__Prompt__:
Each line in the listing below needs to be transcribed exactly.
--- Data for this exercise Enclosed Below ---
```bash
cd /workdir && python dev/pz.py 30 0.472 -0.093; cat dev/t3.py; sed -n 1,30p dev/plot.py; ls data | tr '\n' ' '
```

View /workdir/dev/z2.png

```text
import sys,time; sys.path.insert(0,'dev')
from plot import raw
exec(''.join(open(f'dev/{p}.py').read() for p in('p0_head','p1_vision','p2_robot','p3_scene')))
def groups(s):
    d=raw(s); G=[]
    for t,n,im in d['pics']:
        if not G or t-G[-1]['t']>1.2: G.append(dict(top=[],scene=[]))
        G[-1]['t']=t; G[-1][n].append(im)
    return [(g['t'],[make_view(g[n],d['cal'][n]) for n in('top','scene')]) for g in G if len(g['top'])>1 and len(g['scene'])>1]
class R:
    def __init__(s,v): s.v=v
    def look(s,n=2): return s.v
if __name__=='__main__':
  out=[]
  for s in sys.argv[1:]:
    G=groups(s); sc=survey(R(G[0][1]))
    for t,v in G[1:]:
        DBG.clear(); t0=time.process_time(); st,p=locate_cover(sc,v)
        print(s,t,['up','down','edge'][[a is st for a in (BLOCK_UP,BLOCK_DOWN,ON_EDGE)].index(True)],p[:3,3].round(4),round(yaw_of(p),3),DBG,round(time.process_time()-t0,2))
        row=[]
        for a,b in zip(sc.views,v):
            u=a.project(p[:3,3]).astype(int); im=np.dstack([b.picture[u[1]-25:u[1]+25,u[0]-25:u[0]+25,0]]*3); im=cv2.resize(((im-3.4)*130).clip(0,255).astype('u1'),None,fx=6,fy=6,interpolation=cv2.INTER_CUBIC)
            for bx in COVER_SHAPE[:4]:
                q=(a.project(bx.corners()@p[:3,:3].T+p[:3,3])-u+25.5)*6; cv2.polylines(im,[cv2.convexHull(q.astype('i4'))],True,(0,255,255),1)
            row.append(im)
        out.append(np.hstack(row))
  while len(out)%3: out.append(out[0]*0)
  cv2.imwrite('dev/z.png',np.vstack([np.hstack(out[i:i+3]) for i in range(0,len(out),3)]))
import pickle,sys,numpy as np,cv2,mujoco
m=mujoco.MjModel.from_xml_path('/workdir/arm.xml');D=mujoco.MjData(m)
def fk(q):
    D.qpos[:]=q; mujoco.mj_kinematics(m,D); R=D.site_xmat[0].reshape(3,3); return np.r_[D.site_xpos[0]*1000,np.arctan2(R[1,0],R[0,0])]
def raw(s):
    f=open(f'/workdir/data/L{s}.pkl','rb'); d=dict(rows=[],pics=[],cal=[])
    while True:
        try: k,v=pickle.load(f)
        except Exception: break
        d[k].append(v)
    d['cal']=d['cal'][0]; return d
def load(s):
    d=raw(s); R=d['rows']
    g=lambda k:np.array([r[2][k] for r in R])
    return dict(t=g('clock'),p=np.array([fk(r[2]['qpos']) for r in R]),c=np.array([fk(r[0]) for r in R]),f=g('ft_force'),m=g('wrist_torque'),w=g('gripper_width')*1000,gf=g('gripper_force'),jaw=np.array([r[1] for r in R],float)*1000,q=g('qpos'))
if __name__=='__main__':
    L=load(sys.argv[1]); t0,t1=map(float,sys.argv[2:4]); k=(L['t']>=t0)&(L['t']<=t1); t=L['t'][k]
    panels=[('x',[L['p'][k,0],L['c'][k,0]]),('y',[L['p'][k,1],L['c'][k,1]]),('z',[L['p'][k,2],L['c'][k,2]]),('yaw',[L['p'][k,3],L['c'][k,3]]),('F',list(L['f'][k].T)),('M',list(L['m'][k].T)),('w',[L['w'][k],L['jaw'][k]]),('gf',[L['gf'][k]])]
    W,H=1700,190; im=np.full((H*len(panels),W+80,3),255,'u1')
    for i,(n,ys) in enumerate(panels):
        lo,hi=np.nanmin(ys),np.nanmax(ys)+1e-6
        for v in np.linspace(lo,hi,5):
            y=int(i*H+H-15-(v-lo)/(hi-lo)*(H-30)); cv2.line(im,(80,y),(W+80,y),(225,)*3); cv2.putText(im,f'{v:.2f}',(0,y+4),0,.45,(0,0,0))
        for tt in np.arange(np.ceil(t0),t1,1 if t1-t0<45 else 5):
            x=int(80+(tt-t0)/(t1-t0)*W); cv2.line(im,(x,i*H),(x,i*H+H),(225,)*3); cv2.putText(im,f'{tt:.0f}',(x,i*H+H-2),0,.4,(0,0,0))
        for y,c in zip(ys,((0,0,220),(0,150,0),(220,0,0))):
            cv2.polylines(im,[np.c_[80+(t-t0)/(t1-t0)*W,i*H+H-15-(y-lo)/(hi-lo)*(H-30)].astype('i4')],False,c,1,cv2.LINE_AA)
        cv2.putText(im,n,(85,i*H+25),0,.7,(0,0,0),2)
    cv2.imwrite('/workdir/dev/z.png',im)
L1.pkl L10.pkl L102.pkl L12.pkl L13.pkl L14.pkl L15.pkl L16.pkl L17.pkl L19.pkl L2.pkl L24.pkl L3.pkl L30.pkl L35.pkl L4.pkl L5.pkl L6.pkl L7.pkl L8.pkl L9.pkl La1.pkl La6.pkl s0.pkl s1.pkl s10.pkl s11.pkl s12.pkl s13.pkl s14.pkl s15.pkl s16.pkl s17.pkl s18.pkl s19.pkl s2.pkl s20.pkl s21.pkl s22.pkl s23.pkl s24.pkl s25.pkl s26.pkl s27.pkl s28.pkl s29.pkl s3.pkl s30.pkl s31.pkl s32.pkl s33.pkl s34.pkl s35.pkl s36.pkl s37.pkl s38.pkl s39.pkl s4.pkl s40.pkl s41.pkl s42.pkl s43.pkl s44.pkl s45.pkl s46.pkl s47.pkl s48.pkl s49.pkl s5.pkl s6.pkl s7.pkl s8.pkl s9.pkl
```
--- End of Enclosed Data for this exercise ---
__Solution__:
```bash
cd /workdir && python dev/pz.py 30 0.472 -0.093; cat dev/t3.py; sed -n 1,30p dev/plot.py; ls data | tr '\n' ' '
```

View /workdir/dev/z2.png

```text
import sys,time; sys.path.insert(0,'dev')
from plot import raw
exec(''.join(open(f'dev/{p}.py').read() for p in('p0_head','p1_vision','p2_robot','p3_scene')))
def groups(s):
    d=raw(s); G=[]
    for t,n,im in d['pics']:
        if not G or t-G[-1]['t']>1.2: G.append(dict(top=[],scene=[]))
        G[-1]['t']=t; G[-1][n].append(im)
    return [(g['t'],[make_view(g[n],d['cal'][n]) for n in('top','scene')]) for g in G if len(g['top'])>1 and len(g['scene'])>1]
class R:
    def __init__(s,v): s.v=v
    def look(s,n=2): return s.v
if __name__=='__main__':
  out=[]
  for s in sys.argv[1:]:
    G=groups(s); sc=survey(R(G[0][1]))
    for t,v in G[1:]:
        DBG.clear(); t0=time.process_time(); st,p=locate_cover(sc,v)
        print(s,t,['up','down','edge'][[a is st for a in (BLOCK_UP,BLOCK_DOWN,ON_EDGE)].index(True)],p[:3,3].round(4),round(yaw_of(p),3),DBG,round(time.process_time()-t0,2))
        row=[]
        for a,b in zip(sc.views,v):
            u=a.project(p[:3,3]).astype(int); im=np.dstack([b.picture[u[1]-25:u[1]+25,u[0]-25:u[0]+25,0]]*3); im=cv2.resize(((im-3.4)*130).clip(0,255).astype('u1'),None,fx=6,fy=6,interpolation=cv2.INTER_CUBIC)
            for bx in COVER_SHAPE[:4]:
                q=(a.project(bx.corners()@p[:3,:3].T+p[:3,3])-u+25.5)*6; cv2.polylines(im,[cv2.convexHull(q.astype('i4'))],True,(0,255,255),1)
            row.append(im)
        out.append(np.hstack(row))
  while len(out)%3: out.append(out[0]*0)
  cv2.imwrite('dev/z.png',np.vstack([np.hstack(out[i:i+3]) for i in range(0,len(out),3)]))
import pickle,sys,numpy as np,cv2,mujoco
m=mujoco.MjModel.from_xml_path('/workdir/arm.xml');D=mujoco.MjData(m)
def fk(q):
    D.qpos[:]=q; mujoco.mj_kinematics(m,D); R=D.site_xmat[0].reshape(3,3); return np.r_[D.site_xpos[0]*1000,np.arctan2(R[1,0],R[0,0])]
def raw(s):
    f=open(f'/workdir/data/L{s}.pkl','rb'); d=dict(rows=[],pics=[],cal=[])
    while True:
        try: k,v=pickle.load(f)
        except Exception: break
        d[k].append(v)
    d['cal']=d['cal'][0]; return d
def load(s):
    d=raw(s); R=d['rows']
    g=lambda k:np.array([r[2][k] for r in R])
    return dict(t=g('clock'),p=np.array([fk(r[2]['qpos']) for r in R]),c=np.array([fk(r[0]) for r in R]),f=g('ft_force'),m=g('wrist_torque'),w=g('gripper_width')*1000,gf=g('gripper_force'),jaw=np.array([r[1] for r in R],float)*1000,q=g('qpos'))
if __name__=='__main__':
    L=load(sys.argv[1]); t0,t1=map(float,sys.argv[2:4]); k=(L['t']>=t0)&(L['t']<=t1); t=L['t'][k]
    panels=[('x',[L['p'][k,0],L['c'][k,0]]),('y',[L['p'][k,1],L['c'][k,1]]),('z',[L['p'][k,2],L['c'][k,2]]),('yaw',[L['p'][k,3],L['c'][k,3]]),('F',list(L['f'][k].T)),('M',list(L['m'][k].T)),('w',[L['w'][k],L['jaw'][k]]),('gf',[L['gf'][k]])]
    W,H=1700,190; im=np.full((H*len(panels),W+80,3),255,'u1')
    for i,(n,ys) in enumerate(panels):
        lo,hi=np.nanmin(ys),np.nanmax(ys)+1e-6
        for v in np.linspace(lo,hi,5):
            y=int(i*H+H-15-(v-lo)/(hi-lo)*(H-30)); cv2.line(im,(80,y),(W+80,y),(225,)*3); cv2.putText(im,f'{v:.2f}',(0,y+4),0,.45,(0,0,0))
        for tt in np.arange(np.ceil(t0),t1,1 if t1-t0<45 else 5):
            x=int(80+(tt-t0)/(t1-t0)*W); cv2.line(im,(x,i*H),(x,i*H+H),(225,)*3); cv2.putText(im,f'{tt:.0f}',(x,i*H+H-2),0,.4,(0,0,0))
        for y,c in zip(ys,((0,0,220),(0,150,0),(220,0,0))):
            cv2.polylines(im,[np.c_[80+(t-t0)/(t1-t0)*W,i*H+H-15-(y-lo)/(hi-lo)*(H-30)].astype('i4')],False,c,1,cv2.LINE_AA)
        cv2.putText(im,n,(85,i*H+25),0,.7,(0,0,0),2)
    cv2.imwrite('/workdir/dev/z.png',im)
L1.pkl L10.pkl L102.pkl L12.pkl L13.pkl L14.pkl L15.pkl L16.pkl L17.pkl L19.pkl L2.pkl L24.pkl L3.pkl L30.pkl L35.pkl L4.pkl L5.pkl L6.pkl L7.pkl L8.pkl L9.pkl La1.pkl La6.pkl s0.pkl s1.pkl s10.pkl s11.pkl s12.pkl s13.pkl s14.pkl s15.pkl s16.pkl s17.pkl s18.pkl s19.pkl s2.pkl s20.pkl s21.pkl s22.pkl s23.pkl s24.pkl s25.pkl s26.pkl s27.pkl s28.pkl s29.pkl s3.pkl s30.pkl s31.pkl s32.pkl s33.pkl s34.pkl s35.pkl s36.pkl s37.pkl s38.pkl s39.pkl s4.pkl s40.pkl s41.pkl s42.pkl s43.pkl s44.pkl s45.pkl s46.pkl s47.pkl s48.pkl s49.pkl s5.pkl s6.pkl s7.pkl s8.pkl s9.pkl
```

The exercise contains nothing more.